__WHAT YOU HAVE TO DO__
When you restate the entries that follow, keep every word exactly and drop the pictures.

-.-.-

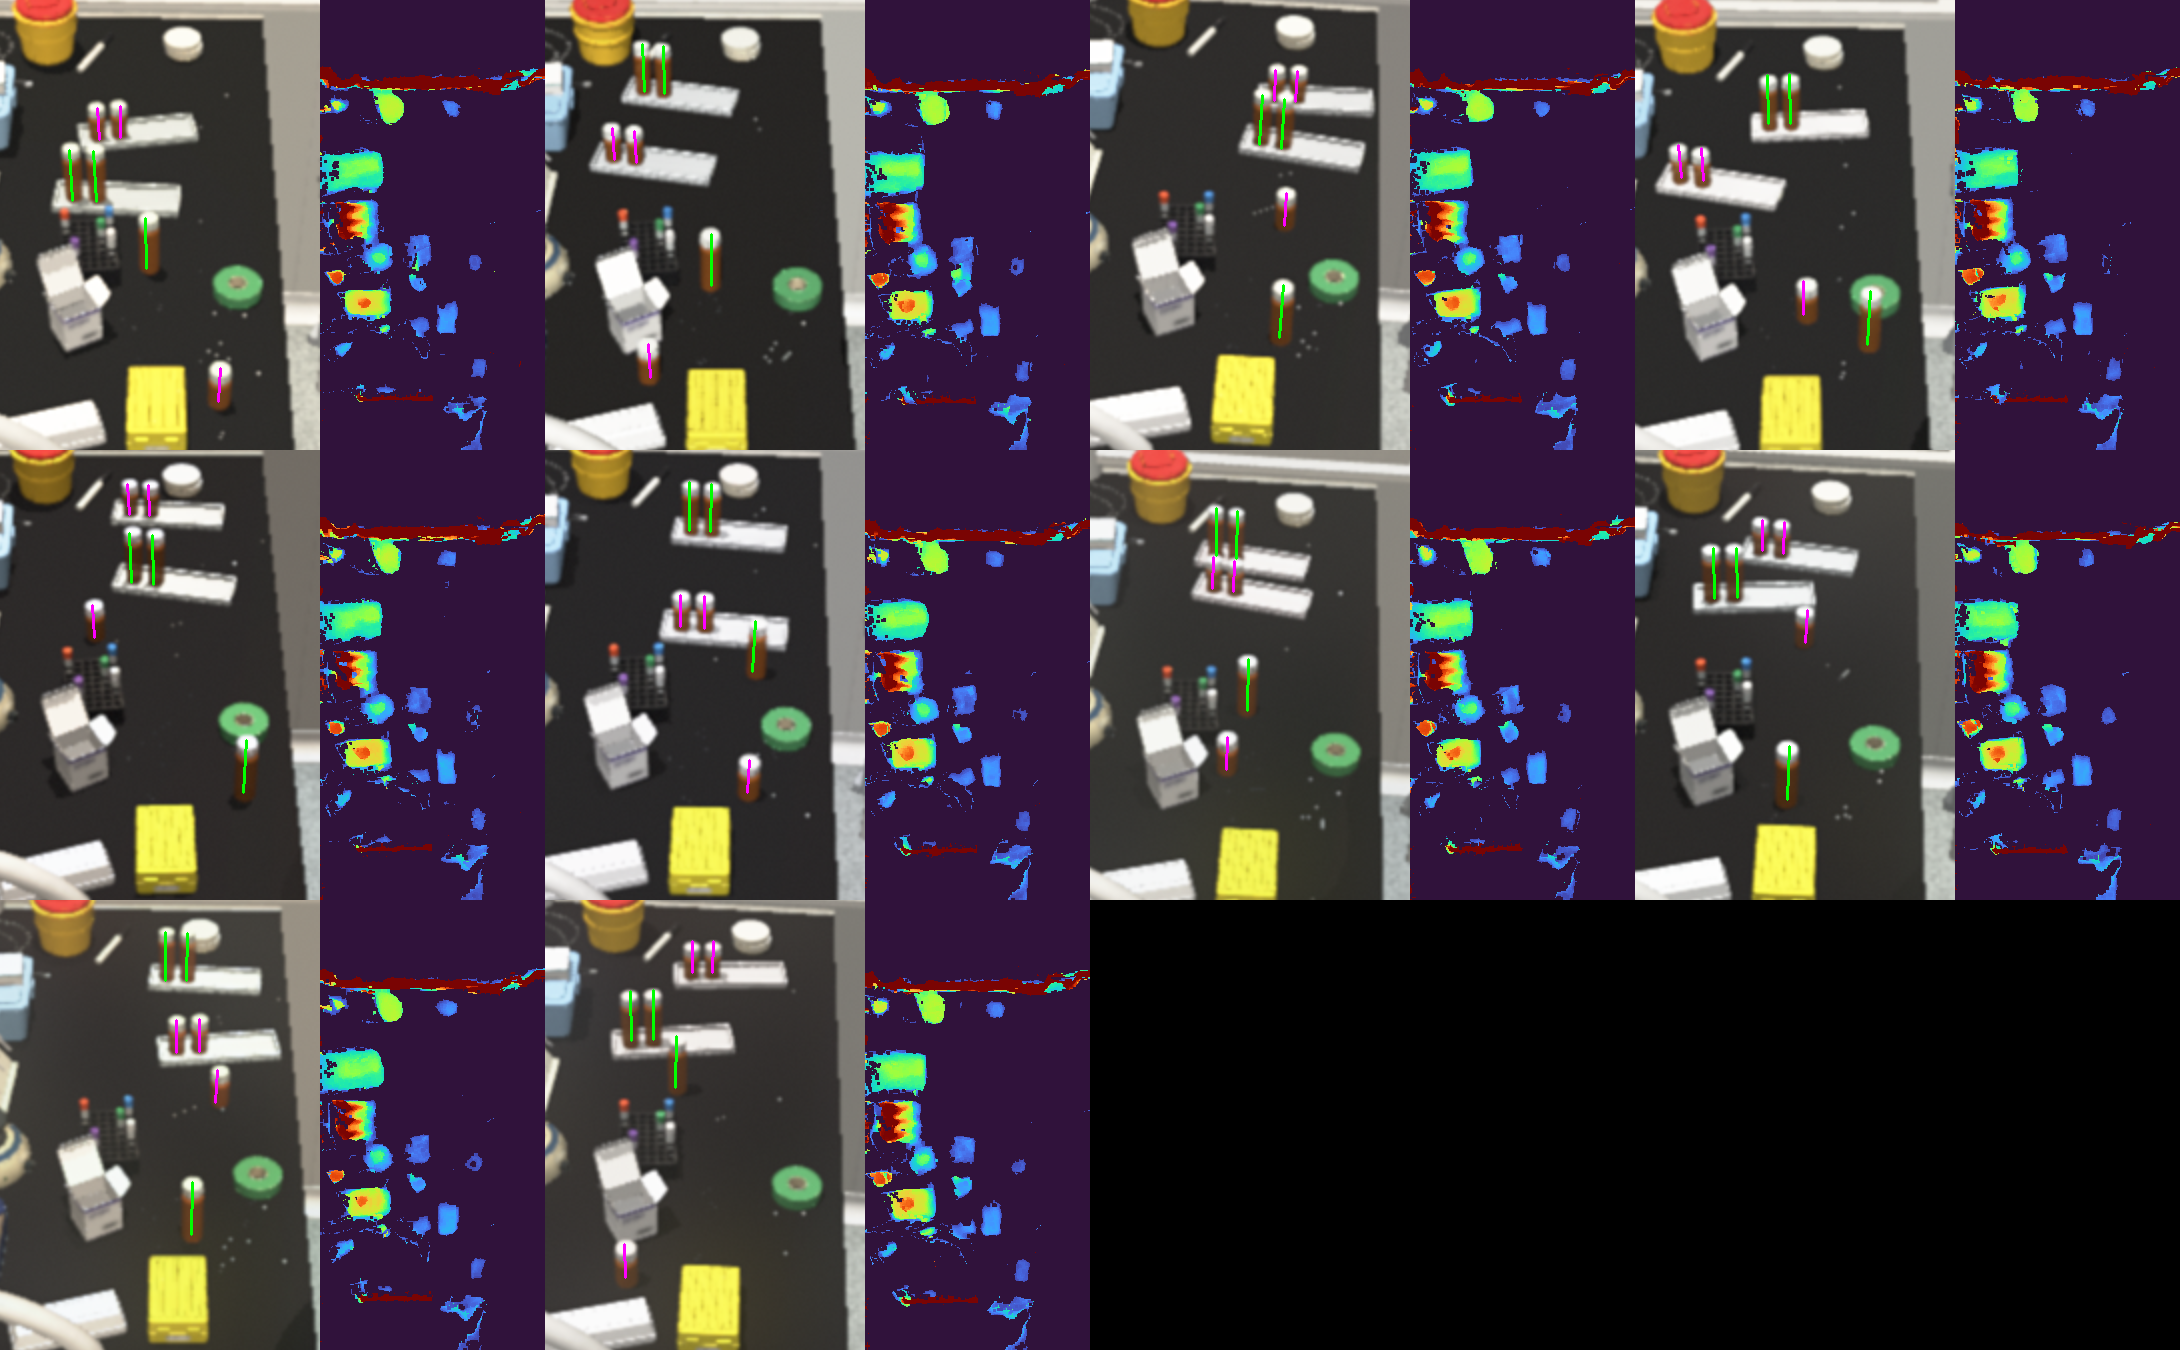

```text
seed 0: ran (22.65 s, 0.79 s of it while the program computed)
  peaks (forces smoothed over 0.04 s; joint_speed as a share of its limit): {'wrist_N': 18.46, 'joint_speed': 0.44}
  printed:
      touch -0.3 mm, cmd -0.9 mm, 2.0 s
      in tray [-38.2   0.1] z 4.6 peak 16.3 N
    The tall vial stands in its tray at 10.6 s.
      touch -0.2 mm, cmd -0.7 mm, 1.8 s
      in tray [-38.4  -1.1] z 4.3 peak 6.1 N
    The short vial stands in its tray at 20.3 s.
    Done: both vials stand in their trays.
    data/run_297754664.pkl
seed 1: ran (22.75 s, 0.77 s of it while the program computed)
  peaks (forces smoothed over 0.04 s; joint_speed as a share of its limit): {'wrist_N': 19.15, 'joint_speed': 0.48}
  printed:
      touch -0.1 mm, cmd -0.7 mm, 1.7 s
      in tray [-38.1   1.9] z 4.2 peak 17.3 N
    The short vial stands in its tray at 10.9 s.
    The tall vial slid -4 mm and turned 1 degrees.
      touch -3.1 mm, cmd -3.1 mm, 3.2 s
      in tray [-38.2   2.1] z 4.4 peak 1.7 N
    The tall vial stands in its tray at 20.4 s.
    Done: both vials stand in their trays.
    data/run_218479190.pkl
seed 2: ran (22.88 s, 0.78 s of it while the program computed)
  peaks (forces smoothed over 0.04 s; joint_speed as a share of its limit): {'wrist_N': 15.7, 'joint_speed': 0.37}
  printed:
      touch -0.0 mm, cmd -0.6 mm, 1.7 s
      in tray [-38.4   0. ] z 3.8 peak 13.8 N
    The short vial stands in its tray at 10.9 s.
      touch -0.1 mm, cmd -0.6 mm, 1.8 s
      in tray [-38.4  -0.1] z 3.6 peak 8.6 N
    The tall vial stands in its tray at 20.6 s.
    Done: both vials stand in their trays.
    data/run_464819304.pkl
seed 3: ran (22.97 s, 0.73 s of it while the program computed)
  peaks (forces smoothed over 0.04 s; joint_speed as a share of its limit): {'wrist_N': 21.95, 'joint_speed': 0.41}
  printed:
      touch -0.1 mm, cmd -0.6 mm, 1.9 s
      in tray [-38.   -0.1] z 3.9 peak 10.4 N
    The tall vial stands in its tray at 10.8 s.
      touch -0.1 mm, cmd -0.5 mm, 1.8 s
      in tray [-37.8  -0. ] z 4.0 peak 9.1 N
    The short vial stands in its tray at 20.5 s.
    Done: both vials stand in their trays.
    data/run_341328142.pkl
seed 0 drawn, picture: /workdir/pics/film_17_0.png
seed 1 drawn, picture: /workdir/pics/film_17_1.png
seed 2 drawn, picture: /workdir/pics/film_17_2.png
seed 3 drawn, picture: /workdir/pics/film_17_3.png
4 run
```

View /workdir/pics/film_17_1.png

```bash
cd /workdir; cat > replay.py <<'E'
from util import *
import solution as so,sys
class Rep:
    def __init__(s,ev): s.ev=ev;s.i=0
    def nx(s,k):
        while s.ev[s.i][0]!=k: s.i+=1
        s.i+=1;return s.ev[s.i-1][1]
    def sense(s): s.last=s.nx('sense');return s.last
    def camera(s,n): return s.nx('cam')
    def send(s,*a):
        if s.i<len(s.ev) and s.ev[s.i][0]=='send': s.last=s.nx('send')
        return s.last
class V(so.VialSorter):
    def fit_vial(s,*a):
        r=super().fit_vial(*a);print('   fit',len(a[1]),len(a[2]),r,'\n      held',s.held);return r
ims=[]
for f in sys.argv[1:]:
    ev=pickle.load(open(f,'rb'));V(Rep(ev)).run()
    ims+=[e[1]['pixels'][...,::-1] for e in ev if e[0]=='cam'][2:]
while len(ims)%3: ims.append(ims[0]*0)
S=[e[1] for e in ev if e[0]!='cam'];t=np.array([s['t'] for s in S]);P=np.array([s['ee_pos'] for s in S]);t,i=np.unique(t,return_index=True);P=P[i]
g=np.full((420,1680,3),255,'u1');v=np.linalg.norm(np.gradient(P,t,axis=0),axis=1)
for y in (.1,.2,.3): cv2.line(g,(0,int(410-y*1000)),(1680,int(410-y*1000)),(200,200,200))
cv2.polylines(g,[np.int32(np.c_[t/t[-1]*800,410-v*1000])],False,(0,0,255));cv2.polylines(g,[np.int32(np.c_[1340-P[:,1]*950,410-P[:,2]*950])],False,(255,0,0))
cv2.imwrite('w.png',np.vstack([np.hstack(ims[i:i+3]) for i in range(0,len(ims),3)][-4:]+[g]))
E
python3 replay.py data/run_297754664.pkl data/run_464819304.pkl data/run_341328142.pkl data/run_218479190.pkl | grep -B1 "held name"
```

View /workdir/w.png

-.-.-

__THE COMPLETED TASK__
```text
seed 0: ran (22.65 s, 0.79 s of it while the program computed)
  peaks (forces smoothed over 0.04 s; joint_speed as a share of its limit): {'wrist_N': 18.46, 'joint_speed': 0.44}
  printed:
      touch -0.3 mm, cmd -0.9 mm, 2.0 s
      in tray [-38.2   0.1] z 4.6 peak 16.3 N
    The tall vial stands in its tray at 10.6 s.
      touch -0.2 mm, cmd -0.7 mm, 1.8 s
      in tray [-38.4  -1.1] z 4.3 peak 6.1 N
    The short vial stands in its tray at 20.3 s.
    Done: both vials stand in their trays.
    data/run_297754664.pkl
seed 1: ran (22.75 s, 0.77 s of it while the program computed)
  peaks (forces smoothed over 0.04 s; joint_speed as a share of its limit): {'wrist_N': 19.15, 'joint_speed': 0.48}
  printed:
      touch -0.1 mm, cmd -0.7 mm, 1.7 s
      in tray [-38.1   1.9] z 4.2 peak 17.3 N
    The short vial stands in its tray at 10.9 s.
    The tall vial slid -4 mm and turned 1 degrees.
      touch -3.1 mm, cmd -3.1 mm, 3.2 s
      in tray [-38.2   2.1] z 4.4 peak 1.7 N
    The tall vial stands in its tray at 20.4 s.
    Done: both vials stand in their trays.
    data/run_218479190.pkl
seed 2: ran (22.88 s, 0.78 s of it while the program computed)
  peaks (forces smoothed over 0.04 s; joint_speed as a share of its limit): {'wrist_N': 15.7, 'joint_speed': 0.37}
  printed:
      touch -0.0 mm, cmd -0.6 mm, 1.7 s
      in tray [-38.4   0. ] z 3.8 peak 13.8 N
    The short vial stands in its tray at 10.9 s.
      touch -0.1 mm, cmd -0.6 mm, 1.8 s
      in tray [-38.4  -0.1] z 3.6 peak 8.6 N
    The tall vial stands in its tray at 20.6 s.
    Done: both vials stand in their trays.
    data/run_464819304.pkl
seed 3: ran (22.97 s, 0.73 s of it while the program computed)
  peaks (forces smoothed over 0.04 s; joint_speed as a share of its limit): {'wrist_N': 21.95, 'joint_speed': 0.41}
  printed:
      touch -0.1 mm, cmd -0.6 mm, 1.9 s
      in tray [-38.   -0.1] z 3.9 peak 10.4 N
    The tall vial stands in its tray at 10.8 s.
      touch -0.1 mm, cmd -0.5 mm, 1.8 s
      in tray [-37.8  -0. ] z 4.0 peak 9.1 N
    The short vial stands in its tray at 20.5 s.
    Done: both vials stand in their trays.
    data/run_341328142.pkl
seed 0 drawn, picture: /workdir/pics/film_17_0.png
seed 1 drawn, picture: /workdir/pics/film_17_1.png
seed 2 drawn, picture: /workdir/pics/film_17_2.png
seed 3 drawn, picture: /workdir/pics/film_17_3.png
4 run
```

View /workdir/pics/film_17_1.png

```bash
cd /workdir; cat > replay.py <<'E'
from util import *
import solution as so,sys
class Rep:
    def __init__(s,ev): s.ev=ev;s.i=0
    def nx(s,k):
        while s.ev[s.i][0]!=k: s.i+=1
        s.i+=1;return s.ev[s.i-1][1]
    def sense(s): s.last=s.nx('sense');return s.last
    def camera(s,n): return s.nx('cam')
    def send(s,*a):
        if s.i<len(s.ev) and s.ev[s.i][0]=='send': s.last=s.nx('send')
        return s.last
class V(so.VialSorter):
    def fit_vial(s,*a):
        r=super().fit_vial(*a);print('   fit',len(a[1]),len(a[2]),r,'\n      held',s.held);return r
ims=[]
for f in sys.argv[1:]:
    ev=pickle.load(open(f,'rb'));V(Rep(ev)).run()
    ims+=[e[1]['pixels'][...,::-1] for e in ev if e[0]=='cam'][2:]
while len(ims)%3: ims.append(ims[0]*0)
S=[e[1] for e in ev if e[0]!='cam'];t=np.array([s['t'] for s in S]);P=np.array([s['ee_pos'] for s in S]);t,i=np.unique(t,return_index=True);P=P[i]
g=np.full((420,1680,3),255,'u1');v=np.linalg.norm(np.gradient(P,t,axis=0),axis=1)
for y in (.1,.2,.3): cv2.line(g,(0,int(410-y*1000)),(1680,int(410-y*1000)),(200,200,200))
cv2.polylines(g,[np.int32(np.c_[t/t[-1]*800,410-v*1000])],False,(0,0,255));cv2.polylines(g,[np.int32(np.c_[1340-P[:,1]*950,410-P[:,2]*950])],False,(255,0,0))
cv2.imwrite('w.png',np.vstack([np.hstack(ims[i:i+3]) for i in range(0,len(ims),3)][-4:]+[g]))
E
python3 replay.py data/run_297754664.pkl data/run_464819304.pkl data/run_341328142.pkl data/run_218479190.pkl | grep -B1 "held name"
```

View /workdir/w.png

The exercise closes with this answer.